A is greater than B by 25% then by what percentage B is less than A? 
Q. $A$ is greater than $B$ by $25\text{%}$ then by what percentage $B$ is less than $A$ ?

my approach:
$A$ is greater than $B$ by $25$% then
$${A-B\over B}\times 100=25$$
$$A=B+0.25B=1.25B$$
Now, $B$ is less than $A$ by %
$$\frac{A-B}{B}\times 100=\frac{1.25B-B}{B}\times100=25\text{%}$$
Is my answer correct? I don't know where I am wrong.
Help me solve this question. Thanks.
 A: Your answer is not correct. You must take $\text{%}$ of B w.r.t. A as follows
$$\frac{A-B}{A}\times 100=\frac{1.25B-B}{1.25B}\times 100=\frac{1}{5}\times 100=20\text{%}$$
A: There's a problem in your question. In Q   you say

$A$ is greater than $B$ by $20\%$

but then in your attempt you say

$A$ is greater than $B$ by $25\%$.

I will assume the second statement is correct.
I think the best way to think of percentage change is as multiplication by a factor.
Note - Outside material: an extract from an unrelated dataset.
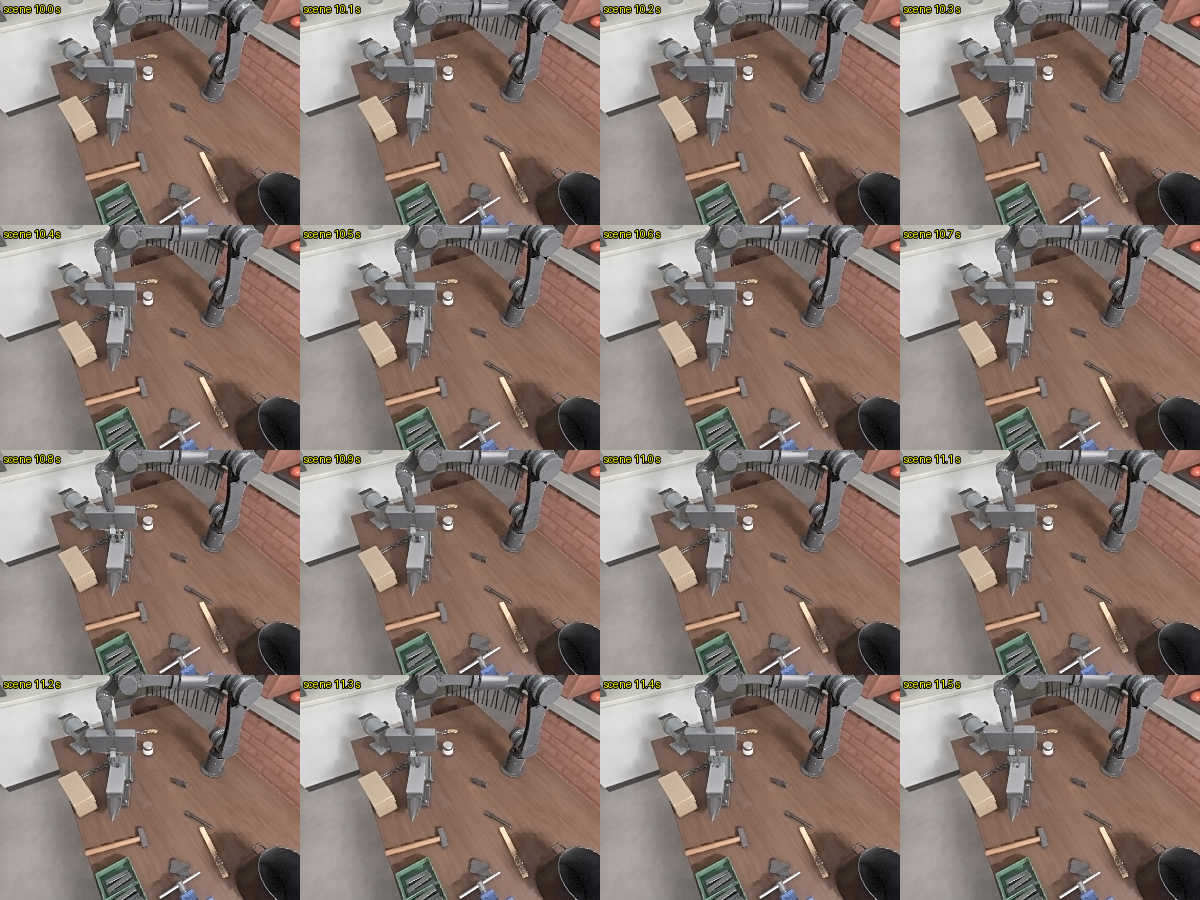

Then
"$A$ is greater than $B$ by $25\%$" means
$$
A = 1.25B .
$$
So (solving for $B$)
$$ B= \frac{A}{1.25}=  \frac{1}{1.25}A = 0.8A = (1-0.2)A
$$
so $B$ is $20\%$ less than $A$.
For a slightly more abstract argument, see
How to get the reverse percentage (not amount of reverse percentage)?
A: In such questions is most important to clearing which number we are taking as 100%.
When we say $A$ is greater than $B$ by 25% of $B$ then $A=B+B\cdot 0.25$
When we say $A$ is greater than $B$ by 25% of $A$ then $A=B+A\cdot 0.25$
Same for reverse.
A: Working with percentages is always, always, always a multiplication, never, never, never and addition or a subtraction, like in this case:
A = 1.25 * B
B = 1/1.25 * A
  = 0.8 * A

And 0.8*... means, subtract 20%.